Temor empresarial por el ambientalismo «antiproductivo»

Diversas cámaras empresarias consultadas por Ámbito consideraron que la imposición de una agenda ambiental «sin visión productiva» genera «temor, incertidumbre, y freno a inversiones en proyectos de largo plazo»

La prohibición de actividades productivas con potencial exportador promovidas por el Ministerio de Ambiente genera fuertes internas dentro del Gobierno y encendió todas las alarmas en el sector empresarial. El primero en alzar la voz fue el Consejo Agroindustrial, al criticar el “posicionamiento parcial” de la cartera de Juan Cabandié, donde ponen en discusión lo que llaman “modelo hegemónico de desarrollo”. Diversas cámaras empresarias consultadas por Ámbito consideraron que la imposición de una agenda ambiental “sin visión productiva” genera “temor, incertidumbre, y freno a inversiones en proyectos de largo plazo”.

Empresarios siguieron de cerca dos acontecimientos que se sucedieron en la misma semana: en Tierra del Fuego, se prohibió la salmonicultura, una actividad que en Chile genera 5.000 dólares de exportación, más de lo que Argentina le exportó a Brasil, su principal socio comercial, en lo que va del año (según el Indec). Este jueves, Cabandié visitó la provincia. El ministro considera que la medida lo “llena de orgullo” y que Argentina tiene que “celebrar” haber sido “líder en el mundo” en la prohibición de esta actividad.

El otro acontecimiento fue la decisión del Ministerio de Ambiente de que no se aprobarán más permisos para la exploración de petróleo en las costas del mar argentino, una actividad que promueve la Secretaría de Energía, que depende del Ministerio de Economía, y la cual generaba interés en diversas empresas, incluida la estatal YPF. Equinor, uno de los gigantes del sector offshore, analiza frenar las inversiones en el país. El año pasado, Cabandié había criticado Vaca Muerta, al decir que “es inconcebible” lo que ocurre allí.

El empresariado conoce y comparte la mirada de Matías Kulfas, ministro de Desarrollo Productivo, en estos temas, dado que el economista la expresó públicamente. Esta semana, en una entrevista radial, aseguró que prohibir actividades productivas “es una decisión equivocada”, y por el contrario promueve una tercera vía, a través de regulaciones y tecnologías amigables con el medio ambiente. En privado, en reuniones con cámaras empresarias, como tuvo la semana pasada con los metalúrgicos de Adimra, les pidió a los empresarios que sean “aliados” en salir a militar por un desarrollismo verde.

Pese a conocer la visión de Kulfas la hegemonía que hay dentro del Ministerio de Desarrollo Productivo, consideran que no hay una “conducción” dentro del Poder Ejecutivo, por lo que aseguran que es una “incertidumbre” qué modelo se va a imponer.

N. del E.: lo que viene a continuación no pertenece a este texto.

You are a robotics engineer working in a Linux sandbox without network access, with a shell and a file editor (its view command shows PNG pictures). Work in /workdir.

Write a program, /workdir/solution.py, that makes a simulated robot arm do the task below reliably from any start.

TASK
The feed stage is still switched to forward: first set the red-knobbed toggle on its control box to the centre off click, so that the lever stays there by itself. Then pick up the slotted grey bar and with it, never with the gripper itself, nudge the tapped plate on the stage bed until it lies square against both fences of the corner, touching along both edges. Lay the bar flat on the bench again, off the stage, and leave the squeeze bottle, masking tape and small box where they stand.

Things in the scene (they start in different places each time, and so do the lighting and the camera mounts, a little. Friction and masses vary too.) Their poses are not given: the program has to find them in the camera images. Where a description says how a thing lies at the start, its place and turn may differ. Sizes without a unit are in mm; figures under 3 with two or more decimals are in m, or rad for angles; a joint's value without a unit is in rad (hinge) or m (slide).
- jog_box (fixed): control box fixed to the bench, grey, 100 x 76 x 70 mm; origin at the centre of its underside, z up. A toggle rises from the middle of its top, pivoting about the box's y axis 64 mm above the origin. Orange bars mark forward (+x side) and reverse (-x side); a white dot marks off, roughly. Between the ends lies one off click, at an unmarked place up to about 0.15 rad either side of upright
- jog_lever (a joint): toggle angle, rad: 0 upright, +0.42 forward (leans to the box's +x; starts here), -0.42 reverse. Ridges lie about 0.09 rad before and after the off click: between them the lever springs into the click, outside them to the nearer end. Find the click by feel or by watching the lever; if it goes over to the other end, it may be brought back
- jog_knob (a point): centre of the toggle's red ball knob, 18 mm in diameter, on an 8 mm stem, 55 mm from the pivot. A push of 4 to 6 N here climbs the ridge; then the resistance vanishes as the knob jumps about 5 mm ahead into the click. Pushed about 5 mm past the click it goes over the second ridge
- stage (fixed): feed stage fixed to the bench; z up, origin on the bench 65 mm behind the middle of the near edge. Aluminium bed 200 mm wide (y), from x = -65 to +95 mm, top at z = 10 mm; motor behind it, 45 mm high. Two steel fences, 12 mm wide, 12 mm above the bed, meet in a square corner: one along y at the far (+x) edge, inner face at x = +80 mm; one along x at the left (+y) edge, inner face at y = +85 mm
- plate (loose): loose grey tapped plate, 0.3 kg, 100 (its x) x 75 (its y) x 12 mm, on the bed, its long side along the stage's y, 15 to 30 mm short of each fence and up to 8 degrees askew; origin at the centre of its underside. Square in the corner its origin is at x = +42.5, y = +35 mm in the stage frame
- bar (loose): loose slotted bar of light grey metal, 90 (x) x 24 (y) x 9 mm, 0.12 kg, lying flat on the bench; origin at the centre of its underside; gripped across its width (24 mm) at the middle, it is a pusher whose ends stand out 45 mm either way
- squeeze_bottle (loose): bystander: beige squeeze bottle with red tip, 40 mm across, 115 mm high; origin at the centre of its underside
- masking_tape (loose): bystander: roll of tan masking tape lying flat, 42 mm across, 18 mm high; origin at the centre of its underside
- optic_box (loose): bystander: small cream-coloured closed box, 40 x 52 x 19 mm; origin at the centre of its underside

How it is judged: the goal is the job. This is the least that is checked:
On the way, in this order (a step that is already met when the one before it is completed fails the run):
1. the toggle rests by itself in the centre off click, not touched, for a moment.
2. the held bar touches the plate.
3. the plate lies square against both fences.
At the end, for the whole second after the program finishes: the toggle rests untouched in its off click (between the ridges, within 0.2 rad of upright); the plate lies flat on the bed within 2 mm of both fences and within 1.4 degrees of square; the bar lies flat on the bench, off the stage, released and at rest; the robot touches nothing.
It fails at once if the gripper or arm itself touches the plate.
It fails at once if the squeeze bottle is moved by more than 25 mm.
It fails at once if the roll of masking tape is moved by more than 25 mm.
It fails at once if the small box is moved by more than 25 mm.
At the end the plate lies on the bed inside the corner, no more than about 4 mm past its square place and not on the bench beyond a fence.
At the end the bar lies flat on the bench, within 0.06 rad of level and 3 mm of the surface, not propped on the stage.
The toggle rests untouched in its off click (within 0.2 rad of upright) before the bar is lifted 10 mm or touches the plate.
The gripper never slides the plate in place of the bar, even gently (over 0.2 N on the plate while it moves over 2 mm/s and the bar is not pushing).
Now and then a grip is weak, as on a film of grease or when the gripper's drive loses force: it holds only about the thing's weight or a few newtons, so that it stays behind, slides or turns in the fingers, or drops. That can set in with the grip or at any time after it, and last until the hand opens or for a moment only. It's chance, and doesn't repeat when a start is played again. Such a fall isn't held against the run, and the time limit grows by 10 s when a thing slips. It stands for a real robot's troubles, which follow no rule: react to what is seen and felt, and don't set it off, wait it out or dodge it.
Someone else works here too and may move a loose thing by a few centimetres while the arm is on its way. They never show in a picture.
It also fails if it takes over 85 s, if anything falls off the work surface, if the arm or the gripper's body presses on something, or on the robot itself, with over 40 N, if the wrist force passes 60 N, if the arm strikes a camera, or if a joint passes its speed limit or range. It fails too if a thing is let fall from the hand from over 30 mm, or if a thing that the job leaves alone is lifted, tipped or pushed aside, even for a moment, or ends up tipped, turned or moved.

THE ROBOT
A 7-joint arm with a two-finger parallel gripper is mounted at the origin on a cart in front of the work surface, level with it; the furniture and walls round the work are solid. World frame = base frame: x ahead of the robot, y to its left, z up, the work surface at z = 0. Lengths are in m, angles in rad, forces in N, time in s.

Los primeros en alzar la voz fueron los ejecutivos del Consejo Agroindustrial, el campo que dialoga con el Gobierno. El motivo fue la Ley Yolanda, aprobada por el Congreso, que establece la capacitación de todos los funcionarios en temas de ambiente. Entre los lineamientos, que le llegarán a todos los trabajadores del sector público, se establece que hay que discutir el “modelo hegemónico de desarrollo, anclado en la expansión del mercado como ideología”. El contenido de la capacitación pide “transformar el modelo de producción”. Desde el Consejo Agroindustrial pidieron una audiencia y serán recibidos la semana que viene por el Ministerio de Ambiente. Consideran que esta mirada “expone que el saber científico no es relevante”.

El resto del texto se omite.